Presidente do grupo, Álvaro Torre, faz da adrenalina e da pressão diárias um modo de vida





Ora vamos então falar sobre o Grupo Media Nova, agora que está efectivamente implantado, com plataformas a funcionarem, pelo menos uma Rádio, um jornal e uma estação de Televisão. Como é que tudo isto nasce? Qual foi o propósito dos accionistas?


Permita-me corrigir que o grupo está em fase de implantação e não efectivamente implantado! Este projecto nasce devido à visão de um grupo de empresários angolanos que tiveram a coragem de apostar em mudar o panorama da comunicação social em Angola.

O propósito dos accionistas é o de contribuir para o desenvolvimento da nação angolana através de lançamento de plataformas de media de reconhecida qualidade mundial e dessa forma criar as bases para um negócio rentável.

As poucas vezes que se referiu a este arrojado projecto empresarial, e quase sempre em entrevistas no estrangeiro –Portugal sobretudo, verificou-se que uma das perguntas mais recorrentes e apetecíveis era: quem são os donos da Media Nova? As respostas foram sempre inconclusas e até esquivas. Há alguma razão de peso para ser assim?

As respostas foram sempre muito objectivas! Sempre disse que os donos da Media Nova são um grupo de empresários angolanos que se associaram numa Sociedade Anónima, para permitir o desenvolvimento do projecto numa base neutra e empresarial, para o qual tive o privilégio de ser convidado a administrar.

Vai acabar com o mistério de uma vez por todas?

Penso que acabei, não?

Acho que não, mas….avancemos, de qualquer modo. Porquê que só agora aceitou falar?

Porque há momentos para tudo! Prefiro falar quando há obra feita! Um projecto desta dimensão numa área sensível como esta onde infelizmente não existem alternativas de qualidade, é preciso ver para acreditar.
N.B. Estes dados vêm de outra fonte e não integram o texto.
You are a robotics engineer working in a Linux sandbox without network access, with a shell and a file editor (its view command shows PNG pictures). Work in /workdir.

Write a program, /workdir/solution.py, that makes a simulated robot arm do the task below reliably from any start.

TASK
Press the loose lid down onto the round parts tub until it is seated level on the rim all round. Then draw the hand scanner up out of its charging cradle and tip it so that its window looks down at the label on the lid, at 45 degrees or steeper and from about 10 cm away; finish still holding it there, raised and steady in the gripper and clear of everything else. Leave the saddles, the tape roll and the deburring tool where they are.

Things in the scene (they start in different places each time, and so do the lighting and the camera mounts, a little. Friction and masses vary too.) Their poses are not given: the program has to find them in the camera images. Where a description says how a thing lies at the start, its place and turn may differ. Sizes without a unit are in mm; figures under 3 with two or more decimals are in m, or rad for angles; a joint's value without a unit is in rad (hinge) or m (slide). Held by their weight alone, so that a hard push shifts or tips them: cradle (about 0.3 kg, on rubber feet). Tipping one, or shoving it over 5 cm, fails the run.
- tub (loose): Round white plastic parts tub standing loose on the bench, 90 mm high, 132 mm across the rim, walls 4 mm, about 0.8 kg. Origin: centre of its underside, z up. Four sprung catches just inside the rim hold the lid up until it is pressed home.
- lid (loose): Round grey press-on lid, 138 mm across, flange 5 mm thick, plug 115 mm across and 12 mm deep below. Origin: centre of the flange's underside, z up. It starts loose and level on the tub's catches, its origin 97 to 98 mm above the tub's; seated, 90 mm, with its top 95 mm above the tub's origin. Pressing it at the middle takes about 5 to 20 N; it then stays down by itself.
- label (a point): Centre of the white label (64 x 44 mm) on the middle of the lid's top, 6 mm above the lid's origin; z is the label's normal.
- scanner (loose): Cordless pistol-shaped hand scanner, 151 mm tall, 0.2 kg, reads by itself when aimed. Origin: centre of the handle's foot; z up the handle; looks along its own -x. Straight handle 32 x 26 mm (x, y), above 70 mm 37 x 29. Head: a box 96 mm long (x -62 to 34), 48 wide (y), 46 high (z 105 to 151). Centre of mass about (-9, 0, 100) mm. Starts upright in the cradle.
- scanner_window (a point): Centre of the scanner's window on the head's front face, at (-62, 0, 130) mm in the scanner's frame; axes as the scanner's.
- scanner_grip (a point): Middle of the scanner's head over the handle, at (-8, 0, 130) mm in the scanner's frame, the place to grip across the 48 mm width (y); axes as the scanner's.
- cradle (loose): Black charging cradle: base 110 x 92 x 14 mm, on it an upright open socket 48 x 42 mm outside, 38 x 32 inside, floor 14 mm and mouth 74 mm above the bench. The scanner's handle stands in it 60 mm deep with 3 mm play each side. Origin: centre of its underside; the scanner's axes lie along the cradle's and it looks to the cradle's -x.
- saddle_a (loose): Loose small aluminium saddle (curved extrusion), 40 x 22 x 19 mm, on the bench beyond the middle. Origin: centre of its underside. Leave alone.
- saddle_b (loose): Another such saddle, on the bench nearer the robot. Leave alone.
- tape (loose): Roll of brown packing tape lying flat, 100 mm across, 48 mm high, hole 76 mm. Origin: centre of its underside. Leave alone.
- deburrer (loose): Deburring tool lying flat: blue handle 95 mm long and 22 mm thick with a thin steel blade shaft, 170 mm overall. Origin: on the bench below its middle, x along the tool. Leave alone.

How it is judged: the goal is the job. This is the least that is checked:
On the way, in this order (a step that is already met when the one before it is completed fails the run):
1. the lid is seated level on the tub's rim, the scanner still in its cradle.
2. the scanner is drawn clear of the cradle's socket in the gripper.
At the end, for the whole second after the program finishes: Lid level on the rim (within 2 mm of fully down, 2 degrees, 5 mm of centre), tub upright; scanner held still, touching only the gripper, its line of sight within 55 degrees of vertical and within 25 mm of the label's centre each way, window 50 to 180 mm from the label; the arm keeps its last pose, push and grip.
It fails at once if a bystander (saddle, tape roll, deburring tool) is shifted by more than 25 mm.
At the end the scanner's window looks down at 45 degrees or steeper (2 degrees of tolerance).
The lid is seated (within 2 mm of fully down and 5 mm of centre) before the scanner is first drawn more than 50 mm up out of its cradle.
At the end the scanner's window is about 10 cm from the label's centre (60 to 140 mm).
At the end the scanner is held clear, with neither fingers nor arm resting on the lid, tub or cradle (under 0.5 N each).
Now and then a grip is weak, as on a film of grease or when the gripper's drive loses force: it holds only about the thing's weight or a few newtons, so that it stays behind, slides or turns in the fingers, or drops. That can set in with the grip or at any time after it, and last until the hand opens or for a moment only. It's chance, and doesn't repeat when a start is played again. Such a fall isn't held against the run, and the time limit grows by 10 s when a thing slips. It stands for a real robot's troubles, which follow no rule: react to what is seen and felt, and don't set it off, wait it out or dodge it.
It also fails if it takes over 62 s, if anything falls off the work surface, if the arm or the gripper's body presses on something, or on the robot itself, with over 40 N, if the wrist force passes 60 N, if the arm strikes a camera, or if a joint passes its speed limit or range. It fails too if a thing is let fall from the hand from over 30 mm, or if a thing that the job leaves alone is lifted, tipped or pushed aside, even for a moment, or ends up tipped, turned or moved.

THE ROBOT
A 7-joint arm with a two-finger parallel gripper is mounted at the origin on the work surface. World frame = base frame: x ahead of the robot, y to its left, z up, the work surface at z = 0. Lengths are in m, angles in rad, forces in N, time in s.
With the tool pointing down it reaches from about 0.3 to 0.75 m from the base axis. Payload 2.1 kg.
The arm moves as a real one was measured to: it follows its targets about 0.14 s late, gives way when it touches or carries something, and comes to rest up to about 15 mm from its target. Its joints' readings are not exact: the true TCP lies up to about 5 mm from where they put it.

A TV ZIMBO sendo a plataforma mais crítica, só agora entrou na sua emissão regular e na distribuição por cabo. Por isso cedi ao vosso convite.

Diz-se que a Media Nova foi concebida de propósito para acabar com a imprensa privada. Faz algum sentido esta apreciação?

De forma alguma. A Media Nova também é parte da comunicação social privada. Acreditamos é que os nossos produtos se distinguem pela qualidade e riqueza editorial e que naturalmente terão a preferência do público em detrimento de outros órgãos de comunicação com estilos diferentes de comunicar.

Já agora, como é que o Grupo olha para as outras plataformas, para a mais de uma dezena de jornais que já existiam ou surgiram depois, as Rádios, a própria Televisão pública?


O grupo olha para qualquer plataforma de qualidade com respeito e como parceiro na responsabilidade de informar e ajudar a desenvolver o país.

O Semanário O PAÍS circula desde 14 de Novembro, a TV Zimbo começou a emitir um mês depois e a Rádio Mais está no ar desde 28 de Dezembro. Já lá vão, portanto, uns meses de presença num mercado de forte concorrência entre meios. A questão é: acha que a paisagem da mídia em Angola mudou com a intervenção da Media Nova?

Estou convencido que está a mudar…

O Grupo pensa em novas plataformas ou fica-se pelos três órgãos que já funcionam?

Vamos lançar em breve mais três títulos, um semanário económico, a revista mensal EXAME Angola e uma news magazine quinzenal.

Acha que há mercado publicitário suficiente para alimentar toda a máquina?

O mercado publicitário irá crescer exponencialmente, mas será muito disputado e acreditamos que com produtos de excelência iremos conseguir ter o apoio das empresas.

Quando se acompanha a emissão da TV Zimbo salta à vista, claramente, o reduzido número de spots publicitários. Alguma coisa falhou na sua conquista de mercado ou tudo se deve ao facto de ser um ente novo, se calhar ainda não suficientemente conhecido pelos animadores da economia?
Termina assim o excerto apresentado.